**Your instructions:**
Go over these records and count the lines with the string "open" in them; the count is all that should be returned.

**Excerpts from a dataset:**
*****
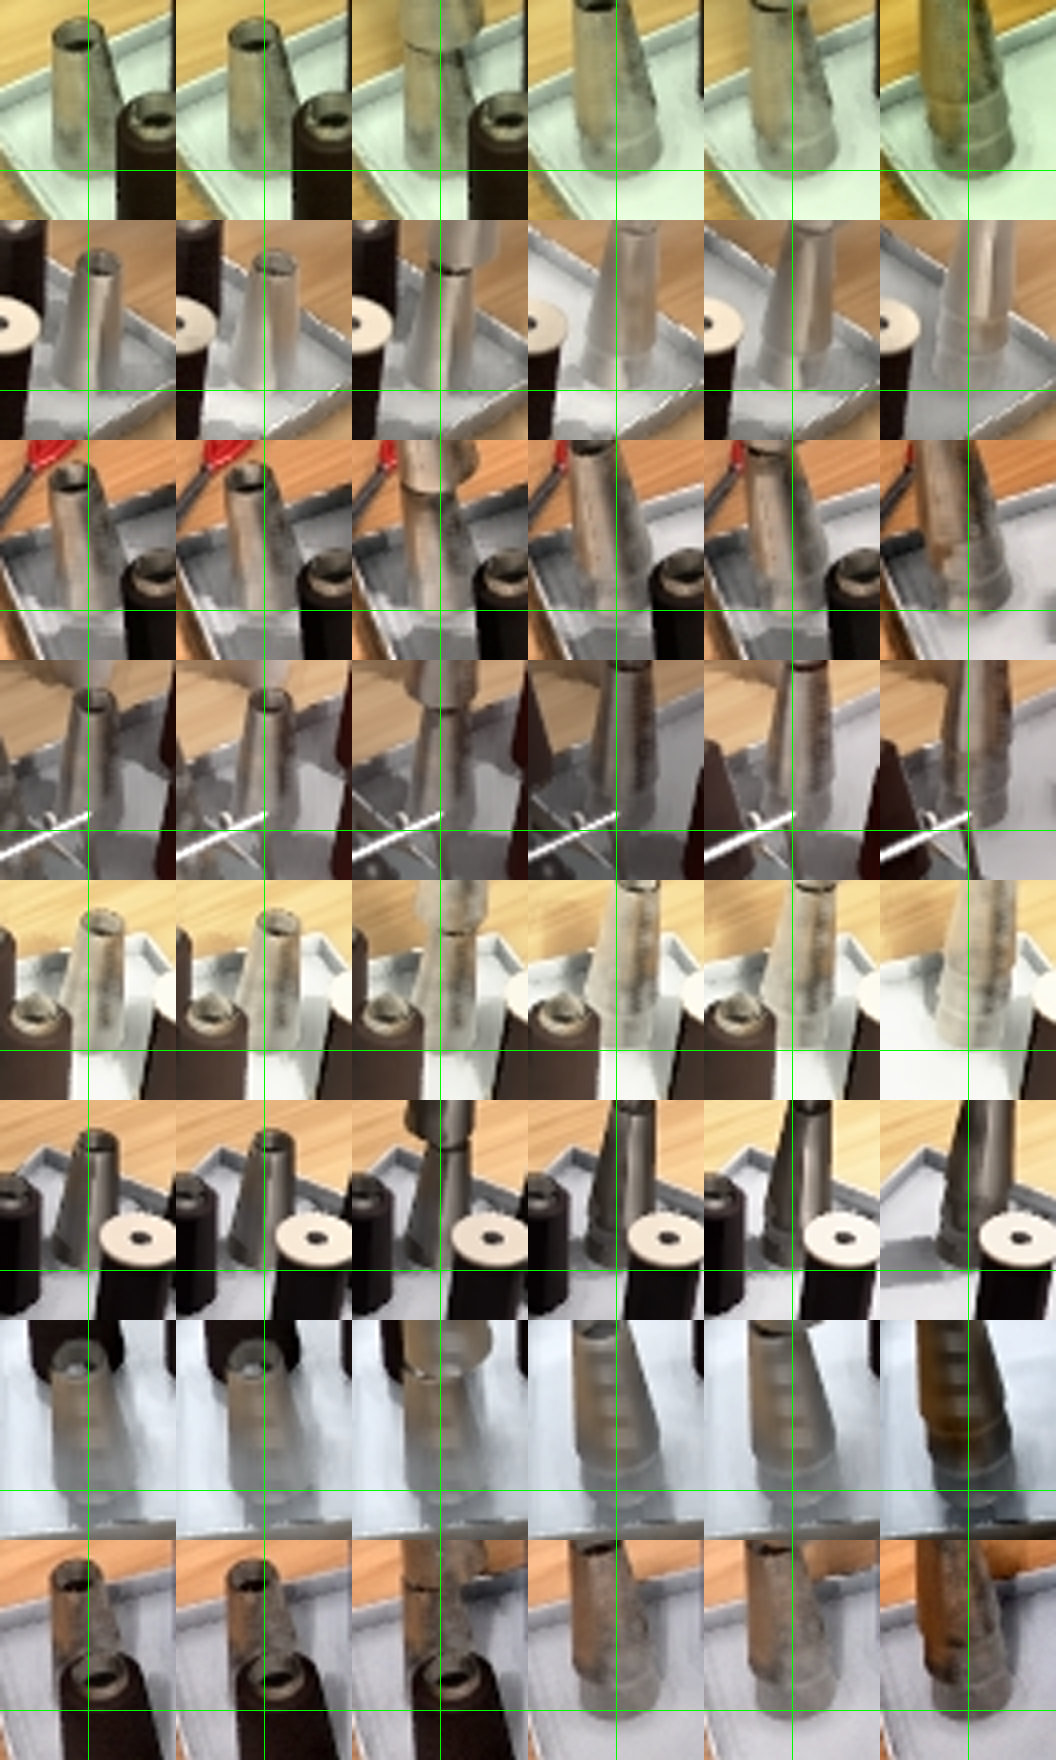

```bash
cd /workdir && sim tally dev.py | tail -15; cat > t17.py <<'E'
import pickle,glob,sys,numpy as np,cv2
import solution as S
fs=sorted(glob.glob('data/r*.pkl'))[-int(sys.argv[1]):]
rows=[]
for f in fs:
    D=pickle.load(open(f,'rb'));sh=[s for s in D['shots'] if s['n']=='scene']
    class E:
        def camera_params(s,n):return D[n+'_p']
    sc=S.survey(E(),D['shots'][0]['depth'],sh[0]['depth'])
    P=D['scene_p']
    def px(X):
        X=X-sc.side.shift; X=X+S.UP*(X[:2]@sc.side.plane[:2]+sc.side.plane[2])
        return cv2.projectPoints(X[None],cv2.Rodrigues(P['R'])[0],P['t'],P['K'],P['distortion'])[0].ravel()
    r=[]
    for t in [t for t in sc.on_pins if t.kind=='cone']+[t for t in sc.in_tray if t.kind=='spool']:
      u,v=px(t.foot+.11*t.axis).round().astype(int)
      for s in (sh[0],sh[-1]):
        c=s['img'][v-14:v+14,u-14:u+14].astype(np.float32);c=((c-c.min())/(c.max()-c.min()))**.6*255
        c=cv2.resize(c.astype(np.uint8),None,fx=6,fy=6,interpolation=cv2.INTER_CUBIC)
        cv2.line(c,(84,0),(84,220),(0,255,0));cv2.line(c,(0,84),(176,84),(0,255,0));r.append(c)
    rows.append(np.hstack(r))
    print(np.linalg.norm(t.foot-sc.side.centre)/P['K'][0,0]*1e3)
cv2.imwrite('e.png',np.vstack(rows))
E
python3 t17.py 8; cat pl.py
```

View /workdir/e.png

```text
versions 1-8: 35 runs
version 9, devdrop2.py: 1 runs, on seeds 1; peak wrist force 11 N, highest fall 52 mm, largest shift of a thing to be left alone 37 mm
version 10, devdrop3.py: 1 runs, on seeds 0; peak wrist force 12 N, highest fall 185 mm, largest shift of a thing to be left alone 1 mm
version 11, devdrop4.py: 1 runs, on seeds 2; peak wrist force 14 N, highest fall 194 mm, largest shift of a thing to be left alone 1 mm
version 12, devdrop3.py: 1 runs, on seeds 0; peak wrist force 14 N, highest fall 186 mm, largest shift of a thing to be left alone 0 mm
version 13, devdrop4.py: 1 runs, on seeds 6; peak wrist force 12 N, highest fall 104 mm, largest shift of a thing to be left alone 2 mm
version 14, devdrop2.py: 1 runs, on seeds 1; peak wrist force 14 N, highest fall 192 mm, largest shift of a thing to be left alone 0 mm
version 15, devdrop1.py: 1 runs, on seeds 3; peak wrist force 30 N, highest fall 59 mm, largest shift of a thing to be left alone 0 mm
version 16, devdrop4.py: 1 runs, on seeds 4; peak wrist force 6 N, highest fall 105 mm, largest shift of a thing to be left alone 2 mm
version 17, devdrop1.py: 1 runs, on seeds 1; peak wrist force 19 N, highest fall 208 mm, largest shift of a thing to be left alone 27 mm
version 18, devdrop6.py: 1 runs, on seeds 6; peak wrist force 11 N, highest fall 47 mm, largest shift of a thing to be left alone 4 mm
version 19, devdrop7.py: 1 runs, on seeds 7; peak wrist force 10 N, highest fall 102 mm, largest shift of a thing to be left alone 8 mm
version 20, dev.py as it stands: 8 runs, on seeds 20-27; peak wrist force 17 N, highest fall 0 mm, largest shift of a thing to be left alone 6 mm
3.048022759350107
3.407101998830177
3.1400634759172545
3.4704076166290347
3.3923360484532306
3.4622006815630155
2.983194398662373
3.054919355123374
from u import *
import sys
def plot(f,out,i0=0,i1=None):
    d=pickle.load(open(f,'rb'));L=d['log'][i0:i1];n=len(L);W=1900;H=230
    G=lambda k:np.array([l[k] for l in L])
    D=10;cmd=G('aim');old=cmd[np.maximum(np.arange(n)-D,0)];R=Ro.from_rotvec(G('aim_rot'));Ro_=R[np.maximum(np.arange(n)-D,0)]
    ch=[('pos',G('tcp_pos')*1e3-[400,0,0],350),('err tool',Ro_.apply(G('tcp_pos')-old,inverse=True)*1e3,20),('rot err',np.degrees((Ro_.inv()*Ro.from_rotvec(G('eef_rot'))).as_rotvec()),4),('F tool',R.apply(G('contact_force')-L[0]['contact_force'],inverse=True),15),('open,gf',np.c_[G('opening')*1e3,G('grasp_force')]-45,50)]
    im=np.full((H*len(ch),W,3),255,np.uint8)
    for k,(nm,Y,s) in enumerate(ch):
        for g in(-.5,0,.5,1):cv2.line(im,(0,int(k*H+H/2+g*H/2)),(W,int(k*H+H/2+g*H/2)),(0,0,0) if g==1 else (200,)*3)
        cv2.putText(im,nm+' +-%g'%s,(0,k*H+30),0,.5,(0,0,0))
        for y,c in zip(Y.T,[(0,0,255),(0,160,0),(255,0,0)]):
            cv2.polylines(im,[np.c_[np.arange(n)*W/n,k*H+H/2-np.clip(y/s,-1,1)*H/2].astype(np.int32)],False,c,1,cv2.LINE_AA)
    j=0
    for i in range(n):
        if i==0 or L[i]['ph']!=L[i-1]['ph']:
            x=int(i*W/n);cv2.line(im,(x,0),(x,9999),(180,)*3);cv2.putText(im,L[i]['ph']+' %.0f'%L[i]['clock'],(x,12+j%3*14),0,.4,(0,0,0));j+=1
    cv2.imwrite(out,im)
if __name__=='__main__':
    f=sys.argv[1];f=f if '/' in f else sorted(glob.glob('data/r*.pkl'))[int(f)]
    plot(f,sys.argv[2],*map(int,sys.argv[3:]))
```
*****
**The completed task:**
3